A nuestra tierra algunos la llaman zona de sacrificio pero yo la habito como el mejor lugar donde puedo sentir la vida. Otros le dicen España vacía o vaciada, pero yo discrepo: esta tierra está llena, plena, solo que quienes nombran, a veces, sin querer, no recuerdan que lo esencial, como decía el Principito, es invisible a los ojos. Y nos pertenece. Por eso vacía no, en todo caso, olvidada. Y eso puede y debe revertirse.
Siento lo esencial cuando me despiertan los rayos del sol o, si está nublado, la claridad suficiente para abrir los ojos y saber que empieza un nuevo día. Lo siento cuando pongo el café a calentar y busco la mermelada que preparamos el pasado verano gracias al ciruelo que ya habían plantado mis abuelos hace décadas o a la higuera que mi padre plantó en el momento en que también decidió recuperar el viejo patio y darle una nueva vida.
Lo siento cuando trato de conectarme a internet y va despacito aunque no haya casi nadie más abordando la misma línea. Porque a veces el viento es fuerte y no sabe que yo necesito estar presente en una reunión online importantísima. Lo siento cuando descanso y salgo a caminar con Lola y me crece al final de la espalda un punto de miedo por si me cruzo con las ovejas y, en ese momento, justo los múltiples mastines que las acompañan tienen demasiado lejos a su pastor. Lo siento también cuando Lola se me acerca demasiado si es domingo y los cazadores están más cerca que la esperanza.
Lo siento cuando muevo las piedras que construyen los muros con los que he rodeado mi casa. Unas piedras que estuvieron aquí desde hace siglos, unas piedras que tienen tonos tostados hermosos y que se colocaron en seco y aún así llevan vidas y vidas en pie observando cómo un lugar lleno de niños ahora solo sostiene ancianos.
Lo siento cuando los días en los que más se llena de gente el pueblo, salvo en verano, son aquellos en los que se celebra alguna festividad que tenga que ver con honrar a los muertos. Es difícil sentir el futuro en unos pueblos en los que, sobre todo, hay pasado.

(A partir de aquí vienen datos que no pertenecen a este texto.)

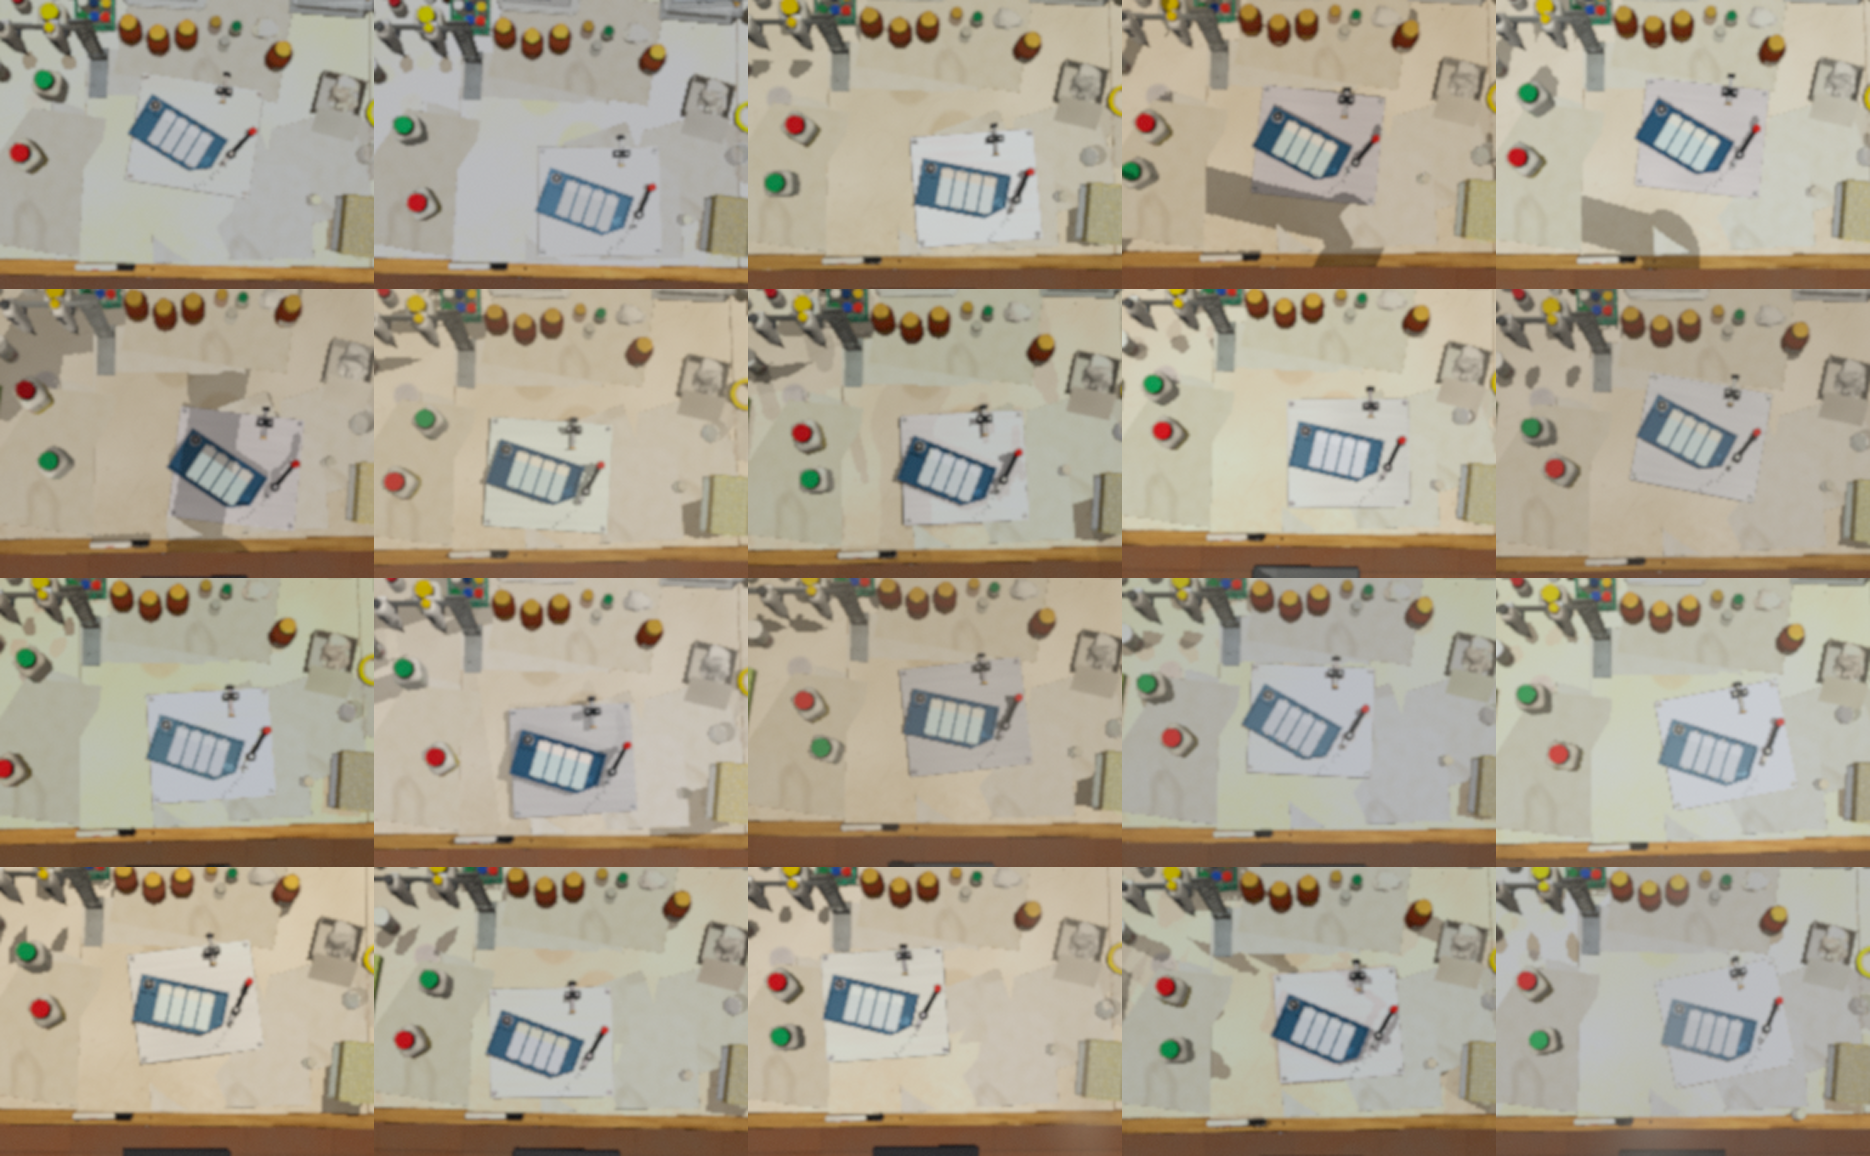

Porque el 80% de las personas de este país habita sólo el 20% del territorio. Porque dos tercios de quienes viven en entornos rurales supera los 55 años. Y esa es la magnitud del desastre, como bien escribió la periodista zamorana Cristina García Casado, que estos días ha hecho un gran trabajo cubriendo las protestas.
Pienso que, en este despropósito, ser joven y decidir instalarte en medio de la nada es de una rareza espectacular. Digo más: es revolucionario.
Porque si la mayoría de la población depende cada vez más de un supermercado, los contrapesos se agotan. Si cada vez hay más brecha entre campo y ciudad, el entendimiento merma. Si el futuro que se ambiciona es ser profesional en una ciudad y no tocar la tierra ni por asomo, entonces tendrás que aceptar que necesitarás cada vez más dinero para poder pagar lo que quieras y comerás mejor sólo mientras más dinero tengas: a más dinero, más productos sanos y ecológicos, a menos dinero, más hidratos y transgénicos y, en consecuencia, peor salud.
Y si no quieres plegarte a toda esa lógica, te conviene convertir el pasado en futuro y poner tu propia huerta y vivir con menos o coordinarte con los que tienes cerca para asegurarte el garbanzo. Lo revolucionario pasa por descomprimir las ciudades y diversificar los modos y zonas de consumo. Si con un salario habitual no puedo tener ni techo ni comida dignos en la mayoría de las ciudades del país, entonces para qué lo quiero.
El capitalismo salvaje se frena haciendo lo posible por no depender exclusivamente de él: no estamos construyendo contrapesos, estamos jugando con sus normas. Quienes estudiamos para ser profesionales y quienes decidieron seguir abonando el campo. Todos y todas estamos a merced de la misma soga. Debemos cortarla juntos o nos ahogará a todos por igual.